Turkish trade officials protest that the move strikes at the heart of one of their country's main agricultural export markets, worth some 600 million ecu a year. As the proposed abolition of preferential trade concessions would also be applied to melons and tomato paste, both major Turkish export crops, the Ankara authorities' underlying fear is that the country's 1-billion-ecu farm trade surplus with the Union is under sustained attack.
"The EU is always raising diplomatic tensions with Turkey in its handling of trade issues like this," said a Turkish trade attaché.
"This latest development will only provide further ammunition to opponents of the EU-Turkey customs union, who are becoming increasingly influential these days. It is also disappointing because it reopens questions that we thought were settled under the new agricultural trade agreement, which has only been in force for two months."
The EU confectionery industry, which is heavily dependent on Turkish hazelnuts to make up for frequent shortfalls in supplies from EU member states, has also attacked the proposed restriction on imports. Preliminary calculations by industry sources indicate that its effect would be to increase the price of Turkish hazelnuts by 18%.

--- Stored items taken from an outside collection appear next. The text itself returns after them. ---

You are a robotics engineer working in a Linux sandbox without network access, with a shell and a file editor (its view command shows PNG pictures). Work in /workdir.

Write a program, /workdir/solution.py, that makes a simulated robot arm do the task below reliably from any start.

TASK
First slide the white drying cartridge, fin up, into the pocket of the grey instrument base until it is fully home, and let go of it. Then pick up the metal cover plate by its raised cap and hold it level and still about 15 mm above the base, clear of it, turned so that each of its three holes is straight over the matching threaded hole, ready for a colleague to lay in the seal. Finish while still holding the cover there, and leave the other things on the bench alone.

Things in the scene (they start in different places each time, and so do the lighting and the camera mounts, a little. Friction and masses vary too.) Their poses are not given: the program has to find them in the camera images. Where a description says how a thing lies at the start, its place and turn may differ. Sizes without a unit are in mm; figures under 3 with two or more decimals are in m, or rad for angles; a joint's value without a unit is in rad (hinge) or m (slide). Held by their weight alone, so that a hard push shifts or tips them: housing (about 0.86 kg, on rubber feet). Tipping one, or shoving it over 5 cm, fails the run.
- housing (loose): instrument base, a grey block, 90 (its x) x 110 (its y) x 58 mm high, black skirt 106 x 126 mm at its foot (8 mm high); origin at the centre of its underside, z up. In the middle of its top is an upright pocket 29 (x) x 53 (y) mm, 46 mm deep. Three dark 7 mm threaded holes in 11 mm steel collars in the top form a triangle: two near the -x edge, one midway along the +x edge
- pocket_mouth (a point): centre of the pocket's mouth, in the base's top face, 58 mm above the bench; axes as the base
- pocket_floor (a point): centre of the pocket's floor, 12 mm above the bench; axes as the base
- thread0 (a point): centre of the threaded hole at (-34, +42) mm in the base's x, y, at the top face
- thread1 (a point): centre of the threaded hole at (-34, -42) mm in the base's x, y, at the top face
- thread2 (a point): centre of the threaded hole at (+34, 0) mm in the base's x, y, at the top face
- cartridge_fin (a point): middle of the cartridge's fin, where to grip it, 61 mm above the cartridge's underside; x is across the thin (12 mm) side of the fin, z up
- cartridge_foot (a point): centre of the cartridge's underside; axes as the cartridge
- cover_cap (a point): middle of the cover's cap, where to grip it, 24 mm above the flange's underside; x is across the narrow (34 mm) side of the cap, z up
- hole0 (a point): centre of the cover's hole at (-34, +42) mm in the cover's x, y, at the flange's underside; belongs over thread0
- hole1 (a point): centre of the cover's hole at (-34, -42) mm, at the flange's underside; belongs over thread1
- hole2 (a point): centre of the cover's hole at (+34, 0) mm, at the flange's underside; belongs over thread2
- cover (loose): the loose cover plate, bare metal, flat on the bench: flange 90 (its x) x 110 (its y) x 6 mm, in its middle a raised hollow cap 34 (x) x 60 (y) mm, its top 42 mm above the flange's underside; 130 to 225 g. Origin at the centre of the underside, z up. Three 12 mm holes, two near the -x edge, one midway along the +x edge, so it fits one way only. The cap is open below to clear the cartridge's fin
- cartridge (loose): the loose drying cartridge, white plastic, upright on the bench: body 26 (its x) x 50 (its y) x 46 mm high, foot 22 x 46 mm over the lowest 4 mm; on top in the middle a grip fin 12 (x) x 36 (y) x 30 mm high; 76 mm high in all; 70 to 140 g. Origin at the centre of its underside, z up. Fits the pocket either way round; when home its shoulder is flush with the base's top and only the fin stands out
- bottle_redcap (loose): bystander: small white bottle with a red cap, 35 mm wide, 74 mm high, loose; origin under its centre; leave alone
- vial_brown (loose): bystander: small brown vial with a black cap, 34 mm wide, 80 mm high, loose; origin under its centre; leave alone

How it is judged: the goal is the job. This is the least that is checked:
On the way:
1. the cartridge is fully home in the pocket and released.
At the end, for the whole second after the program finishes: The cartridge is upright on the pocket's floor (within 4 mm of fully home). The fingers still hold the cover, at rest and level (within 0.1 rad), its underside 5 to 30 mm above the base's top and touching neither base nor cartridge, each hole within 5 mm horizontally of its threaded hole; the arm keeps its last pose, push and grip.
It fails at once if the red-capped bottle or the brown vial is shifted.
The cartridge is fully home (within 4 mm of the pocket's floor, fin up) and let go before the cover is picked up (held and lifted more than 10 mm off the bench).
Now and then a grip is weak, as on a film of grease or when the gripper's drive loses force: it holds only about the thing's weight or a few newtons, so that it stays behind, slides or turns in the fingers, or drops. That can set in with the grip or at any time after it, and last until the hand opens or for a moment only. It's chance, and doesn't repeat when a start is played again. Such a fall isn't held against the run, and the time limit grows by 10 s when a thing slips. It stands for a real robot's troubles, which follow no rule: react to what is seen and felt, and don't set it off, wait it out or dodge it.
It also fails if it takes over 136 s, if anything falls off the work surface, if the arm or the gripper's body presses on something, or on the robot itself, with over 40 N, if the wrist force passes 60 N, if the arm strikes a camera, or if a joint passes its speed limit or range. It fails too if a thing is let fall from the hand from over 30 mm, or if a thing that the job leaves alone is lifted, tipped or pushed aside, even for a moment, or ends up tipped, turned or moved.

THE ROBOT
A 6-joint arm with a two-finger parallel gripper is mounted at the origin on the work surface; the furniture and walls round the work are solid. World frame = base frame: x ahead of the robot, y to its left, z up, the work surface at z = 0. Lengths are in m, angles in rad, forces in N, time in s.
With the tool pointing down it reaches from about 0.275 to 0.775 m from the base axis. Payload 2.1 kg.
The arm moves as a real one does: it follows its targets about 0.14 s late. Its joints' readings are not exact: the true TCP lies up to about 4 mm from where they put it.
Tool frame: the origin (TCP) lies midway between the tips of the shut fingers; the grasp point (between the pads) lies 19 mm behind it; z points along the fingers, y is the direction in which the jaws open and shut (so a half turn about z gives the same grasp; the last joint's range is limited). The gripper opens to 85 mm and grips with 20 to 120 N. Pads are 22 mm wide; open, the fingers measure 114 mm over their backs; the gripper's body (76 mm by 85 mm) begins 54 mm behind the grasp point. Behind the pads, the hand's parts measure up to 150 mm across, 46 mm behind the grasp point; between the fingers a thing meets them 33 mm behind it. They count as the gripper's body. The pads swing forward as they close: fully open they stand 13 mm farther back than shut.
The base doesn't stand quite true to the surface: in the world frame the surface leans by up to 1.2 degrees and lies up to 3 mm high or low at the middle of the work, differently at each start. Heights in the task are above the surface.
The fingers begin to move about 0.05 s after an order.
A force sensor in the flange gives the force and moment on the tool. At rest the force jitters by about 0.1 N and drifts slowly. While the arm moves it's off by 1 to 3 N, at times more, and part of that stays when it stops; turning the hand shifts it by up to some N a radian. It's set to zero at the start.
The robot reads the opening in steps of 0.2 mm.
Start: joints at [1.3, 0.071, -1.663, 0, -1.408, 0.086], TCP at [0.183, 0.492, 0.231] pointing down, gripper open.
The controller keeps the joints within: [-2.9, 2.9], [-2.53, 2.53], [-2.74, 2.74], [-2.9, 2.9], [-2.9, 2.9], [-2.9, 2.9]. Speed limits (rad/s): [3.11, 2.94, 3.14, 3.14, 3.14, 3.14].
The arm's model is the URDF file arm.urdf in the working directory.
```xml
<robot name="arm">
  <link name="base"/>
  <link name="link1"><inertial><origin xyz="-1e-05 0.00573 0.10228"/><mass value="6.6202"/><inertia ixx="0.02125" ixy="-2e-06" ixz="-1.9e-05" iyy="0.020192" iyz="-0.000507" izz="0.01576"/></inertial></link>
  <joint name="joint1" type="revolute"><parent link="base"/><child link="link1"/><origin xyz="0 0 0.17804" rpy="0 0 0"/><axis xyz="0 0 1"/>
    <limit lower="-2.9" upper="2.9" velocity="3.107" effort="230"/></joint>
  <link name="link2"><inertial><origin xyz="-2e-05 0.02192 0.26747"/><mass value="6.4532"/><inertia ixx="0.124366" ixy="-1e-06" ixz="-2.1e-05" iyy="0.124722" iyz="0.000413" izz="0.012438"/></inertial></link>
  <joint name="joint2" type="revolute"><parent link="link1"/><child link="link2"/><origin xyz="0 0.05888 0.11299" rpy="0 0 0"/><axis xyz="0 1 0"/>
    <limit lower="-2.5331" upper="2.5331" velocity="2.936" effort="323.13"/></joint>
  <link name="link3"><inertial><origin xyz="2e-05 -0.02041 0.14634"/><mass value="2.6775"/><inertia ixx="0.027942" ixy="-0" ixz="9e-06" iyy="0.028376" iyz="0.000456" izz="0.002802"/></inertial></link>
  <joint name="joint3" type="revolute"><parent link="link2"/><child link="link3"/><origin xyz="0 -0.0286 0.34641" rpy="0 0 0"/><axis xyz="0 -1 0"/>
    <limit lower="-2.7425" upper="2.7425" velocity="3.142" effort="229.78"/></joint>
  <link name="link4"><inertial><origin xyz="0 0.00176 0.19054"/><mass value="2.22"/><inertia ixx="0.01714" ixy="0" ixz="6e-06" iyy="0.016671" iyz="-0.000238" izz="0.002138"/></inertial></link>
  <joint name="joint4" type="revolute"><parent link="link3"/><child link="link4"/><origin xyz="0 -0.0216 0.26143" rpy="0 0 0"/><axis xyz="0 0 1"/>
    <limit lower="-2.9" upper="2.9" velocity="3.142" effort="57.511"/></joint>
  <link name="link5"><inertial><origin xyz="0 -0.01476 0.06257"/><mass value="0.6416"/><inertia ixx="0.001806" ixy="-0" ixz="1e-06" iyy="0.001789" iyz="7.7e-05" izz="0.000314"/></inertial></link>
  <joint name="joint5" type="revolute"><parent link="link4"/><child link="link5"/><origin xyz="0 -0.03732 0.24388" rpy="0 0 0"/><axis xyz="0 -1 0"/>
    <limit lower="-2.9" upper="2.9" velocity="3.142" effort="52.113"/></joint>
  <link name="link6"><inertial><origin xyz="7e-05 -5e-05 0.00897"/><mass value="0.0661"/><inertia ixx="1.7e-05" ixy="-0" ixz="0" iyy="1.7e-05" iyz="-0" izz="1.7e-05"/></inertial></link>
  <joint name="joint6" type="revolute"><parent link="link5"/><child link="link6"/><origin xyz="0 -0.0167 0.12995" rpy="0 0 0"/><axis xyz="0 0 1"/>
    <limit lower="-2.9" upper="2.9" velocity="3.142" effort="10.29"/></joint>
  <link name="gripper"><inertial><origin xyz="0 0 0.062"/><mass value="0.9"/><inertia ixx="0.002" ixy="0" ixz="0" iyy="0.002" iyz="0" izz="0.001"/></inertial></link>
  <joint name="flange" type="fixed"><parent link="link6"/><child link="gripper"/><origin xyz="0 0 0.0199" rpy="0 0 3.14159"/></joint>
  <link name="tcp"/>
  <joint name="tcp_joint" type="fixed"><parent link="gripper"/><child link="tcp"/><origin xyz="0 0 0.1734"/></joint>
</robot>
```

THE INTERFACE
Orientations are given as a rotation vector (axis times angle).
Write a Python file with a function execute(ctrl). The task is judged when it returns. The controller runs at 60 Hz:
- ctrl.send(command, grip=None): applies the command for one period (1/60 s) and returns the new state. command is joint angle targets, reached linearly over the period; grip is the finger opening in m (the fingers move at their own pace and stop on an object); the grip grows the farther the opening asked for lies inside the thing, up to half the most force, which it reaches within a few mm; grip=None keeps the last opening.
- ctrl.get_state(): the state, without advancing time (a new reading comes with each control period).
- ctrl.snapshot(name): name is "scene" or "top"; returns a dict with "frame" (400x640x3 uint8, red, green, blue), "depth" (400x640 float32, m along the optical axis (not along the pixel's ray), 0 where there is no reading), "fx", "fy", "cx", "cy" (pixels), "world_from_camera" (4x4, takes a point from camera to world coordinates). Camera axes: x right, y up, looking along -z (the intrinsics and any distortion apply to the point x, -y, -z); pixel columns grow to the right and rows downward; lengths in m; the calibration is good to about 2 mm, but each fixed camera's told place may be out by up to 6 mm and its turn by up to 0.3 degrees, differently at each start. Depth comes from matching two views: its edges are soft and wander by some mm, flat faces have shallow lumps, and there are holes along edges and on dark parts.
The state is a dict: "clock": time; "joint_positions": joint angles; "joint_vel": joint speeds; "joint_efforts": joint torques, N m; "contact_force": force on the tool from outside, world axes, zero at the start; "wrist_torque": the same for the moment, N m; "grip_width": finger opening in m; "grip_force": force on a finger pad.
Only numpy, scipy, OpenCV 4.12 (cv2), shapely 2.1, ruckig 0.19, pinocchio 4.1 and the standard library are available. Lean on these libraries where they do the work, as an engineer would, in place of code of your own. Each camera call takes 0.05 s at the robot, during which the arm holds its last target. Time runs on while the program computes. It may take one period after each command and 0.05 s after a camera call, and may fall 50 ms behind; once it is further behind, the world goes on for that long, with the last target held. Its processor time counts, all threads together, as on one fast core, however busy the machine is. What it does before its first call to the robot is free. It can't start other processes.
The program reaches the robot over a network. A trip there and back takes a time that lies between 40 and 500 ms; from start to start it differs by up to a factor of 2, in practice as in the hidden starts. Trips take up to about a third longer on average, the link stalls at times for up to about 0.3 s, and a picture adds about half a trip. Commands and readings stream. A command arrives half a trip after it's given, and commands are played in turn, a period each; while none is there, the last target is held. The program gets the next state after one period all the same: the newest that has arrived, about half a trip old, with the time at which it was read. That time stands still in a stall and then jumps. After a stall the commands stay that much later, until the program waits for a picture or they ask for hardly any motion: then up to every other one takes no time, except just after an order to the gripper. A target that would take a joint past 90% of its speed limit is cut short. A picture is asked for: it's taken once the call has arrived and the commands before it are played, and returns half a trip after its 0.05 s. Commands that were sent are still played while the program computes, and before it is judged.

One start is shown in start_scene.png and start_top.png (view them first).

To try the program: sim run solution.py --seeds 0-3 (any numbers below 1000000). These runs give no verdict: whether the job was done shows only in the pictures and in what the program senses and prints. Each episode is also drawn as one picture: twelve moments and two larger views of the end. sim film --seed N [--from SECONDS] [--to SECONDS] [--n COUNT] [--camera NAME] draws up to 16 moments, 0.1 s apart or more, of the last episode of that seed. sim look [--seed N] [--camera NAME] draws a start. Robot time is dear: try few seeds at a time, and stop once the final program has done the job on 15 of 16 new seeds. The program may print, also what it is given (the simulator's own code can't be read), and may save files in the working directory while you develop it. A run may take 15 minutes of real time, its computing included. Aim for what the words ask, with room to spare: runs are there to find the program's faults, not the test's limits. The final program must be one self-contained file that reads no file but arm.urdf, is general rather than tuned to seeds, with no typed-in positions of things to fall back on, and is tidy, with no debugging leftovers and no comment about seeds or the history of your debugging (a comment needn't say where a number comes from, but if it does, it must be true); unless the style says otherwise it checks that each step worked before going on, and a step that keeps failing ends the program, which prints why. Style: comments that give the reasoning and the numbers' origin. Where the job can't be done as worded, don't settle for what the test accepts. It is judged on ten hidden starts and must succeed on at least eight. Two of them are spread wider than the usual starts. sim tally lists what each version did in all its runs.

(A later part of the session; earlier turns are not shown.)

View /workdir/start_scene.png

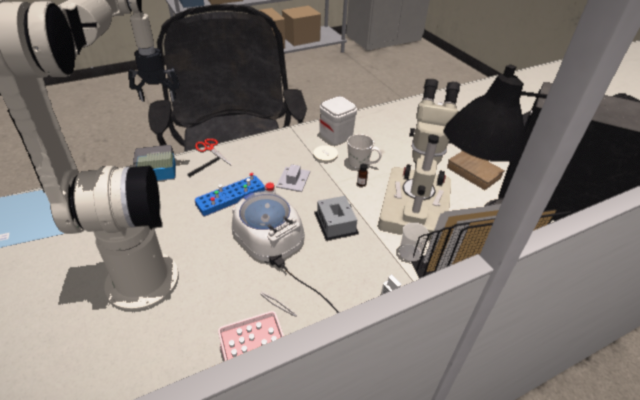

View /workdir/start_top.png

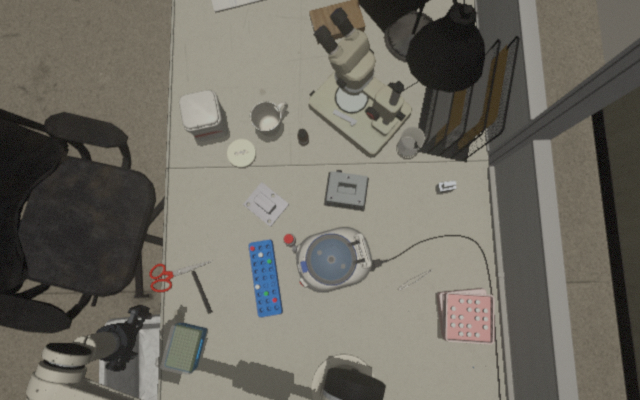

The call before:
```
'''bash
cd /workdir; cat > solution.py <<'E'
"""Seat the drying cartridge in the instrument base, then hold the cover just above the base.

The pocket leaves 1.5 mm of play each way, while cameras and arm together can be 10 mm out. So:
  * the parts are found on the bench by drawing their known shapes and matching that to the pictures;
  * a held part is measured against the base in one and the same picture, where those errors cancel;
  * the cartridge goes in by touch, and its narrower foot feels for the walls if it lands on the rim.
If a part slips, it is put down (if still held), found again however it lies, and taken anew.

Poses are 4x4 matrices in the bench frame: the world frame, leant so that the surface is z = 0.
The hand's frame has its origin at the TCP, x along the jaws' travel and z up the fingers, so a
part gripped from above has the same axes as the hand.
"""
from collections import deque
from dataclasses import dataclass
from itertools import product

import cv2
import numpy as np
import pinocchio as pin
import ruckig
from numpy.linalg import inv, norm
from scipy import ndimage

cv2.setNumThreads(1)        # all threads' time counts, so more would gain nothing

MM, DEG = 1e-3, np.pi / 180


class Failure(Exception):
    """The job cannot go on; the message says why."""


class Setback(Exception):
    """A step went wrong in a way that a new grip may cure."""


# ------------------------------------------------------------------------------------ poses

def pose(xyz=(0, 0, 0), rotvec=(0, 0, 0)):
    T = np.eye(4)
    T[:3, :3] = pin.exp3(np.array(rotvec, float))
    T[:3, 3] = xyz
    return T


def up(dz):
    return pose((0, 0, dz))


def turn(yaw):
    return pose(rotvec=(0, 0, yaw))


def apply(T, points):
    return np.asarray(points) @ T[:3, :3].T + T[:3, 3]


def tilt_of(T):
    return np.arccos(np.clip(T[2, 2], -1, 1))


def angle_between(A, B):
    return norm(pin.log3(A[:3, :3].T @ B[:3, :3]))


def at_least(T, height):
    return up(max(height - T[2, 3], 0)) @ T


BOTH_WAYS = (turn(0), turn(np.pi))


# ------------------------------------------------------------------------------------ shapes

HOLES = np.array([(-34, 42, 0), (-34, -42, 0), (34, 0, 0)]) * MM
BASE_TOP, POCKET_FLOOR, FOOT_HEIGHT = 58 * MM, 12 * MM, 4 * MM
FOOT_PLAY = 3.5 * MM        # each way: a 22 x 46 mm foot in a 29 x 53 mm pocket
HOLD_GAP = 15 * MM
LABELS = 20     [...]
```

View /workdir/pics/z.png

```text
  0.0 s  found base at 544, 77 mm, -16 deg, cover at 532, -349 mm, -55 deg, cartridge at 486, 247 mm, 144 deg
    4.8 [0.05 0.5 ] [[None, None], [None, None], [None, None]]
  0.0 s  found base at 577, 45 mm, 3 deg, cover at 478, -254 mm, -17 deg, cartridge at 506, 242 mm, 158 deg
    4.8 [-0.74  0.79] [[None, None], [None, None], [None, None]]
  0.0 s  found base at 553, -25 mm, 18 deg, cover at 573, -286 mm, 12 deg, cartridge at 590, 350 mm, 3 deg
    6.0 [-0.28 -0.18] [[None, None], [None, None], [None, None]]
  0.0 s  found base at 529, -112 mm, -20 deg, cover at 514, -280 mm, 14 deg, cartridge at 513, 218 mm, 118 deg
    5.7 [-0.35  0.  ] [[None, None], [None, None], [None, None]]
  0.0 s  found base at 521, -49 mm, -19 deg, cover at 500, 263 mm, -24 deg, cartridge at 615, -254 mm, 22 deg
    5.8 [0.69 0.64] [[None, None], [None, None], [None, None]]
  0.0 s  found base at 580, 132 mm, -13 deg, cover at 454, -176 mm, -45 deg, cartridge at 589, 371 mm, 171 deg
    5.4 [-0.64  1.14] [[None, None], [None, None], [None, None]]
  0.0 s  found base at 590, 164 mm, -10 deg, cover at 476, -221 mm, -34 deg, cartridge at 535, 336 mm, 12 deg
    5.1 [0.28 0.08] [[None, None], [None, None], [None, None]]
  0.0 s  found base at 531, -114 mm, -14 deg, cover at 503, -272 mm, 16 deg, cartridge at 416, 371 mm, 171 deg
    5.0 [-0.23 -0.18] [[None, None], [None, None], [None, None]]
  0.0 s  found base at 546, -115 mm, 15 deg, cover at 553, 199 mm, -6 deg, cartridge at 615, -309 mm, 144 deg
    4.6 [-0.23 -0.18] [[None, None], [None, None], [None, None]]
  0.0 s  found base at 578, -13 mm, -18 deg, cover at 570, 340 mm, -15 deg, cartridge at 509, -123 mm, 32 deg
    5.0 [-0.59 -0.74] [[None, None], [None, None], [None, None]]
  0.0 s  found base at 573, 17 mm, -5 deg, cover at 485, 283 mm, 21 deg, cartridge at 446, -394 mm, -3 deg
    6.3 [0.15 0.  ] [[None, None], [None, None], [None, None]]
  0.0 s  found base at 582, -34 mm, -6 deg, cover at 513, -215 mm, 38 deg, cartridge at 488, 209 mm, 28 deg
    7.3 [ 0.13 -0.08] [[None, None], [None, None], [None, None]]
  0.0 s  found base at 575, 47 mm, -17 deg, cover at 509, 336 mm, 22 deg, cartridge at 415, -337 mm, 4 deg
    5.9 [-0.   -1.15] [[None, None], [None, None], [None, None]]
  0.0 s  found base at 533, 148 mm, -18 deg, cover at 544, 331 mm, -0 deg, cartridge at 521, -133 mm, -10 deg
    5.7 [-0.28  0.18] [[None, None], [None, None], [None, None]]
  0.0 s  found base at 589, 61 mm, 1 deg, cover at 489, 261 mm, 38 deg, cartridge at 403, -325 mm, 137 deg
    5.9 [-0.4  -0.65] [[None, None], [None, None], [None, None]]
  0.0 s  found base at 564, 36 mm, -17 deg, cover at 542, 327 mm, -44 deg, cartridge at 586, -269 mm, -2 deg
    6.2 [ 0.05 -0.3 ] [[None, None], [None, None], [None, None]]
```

"It would be catastrophic for our business if this proposal were to be implemented," said Elvio Biancotti of leading Italian confectioners Ferrero Rocher.
"Hazelnuts are an expensive commodity anyway, and such a rise in costs would be very difficult for us. Abolishing these concessions would also be a slap in the face to our Turkish trading partners."
The proposed import restrictions must be approved by EU agriculture ministers before they can be implemented, with an initial discussion planned at their next meeting on 25 May.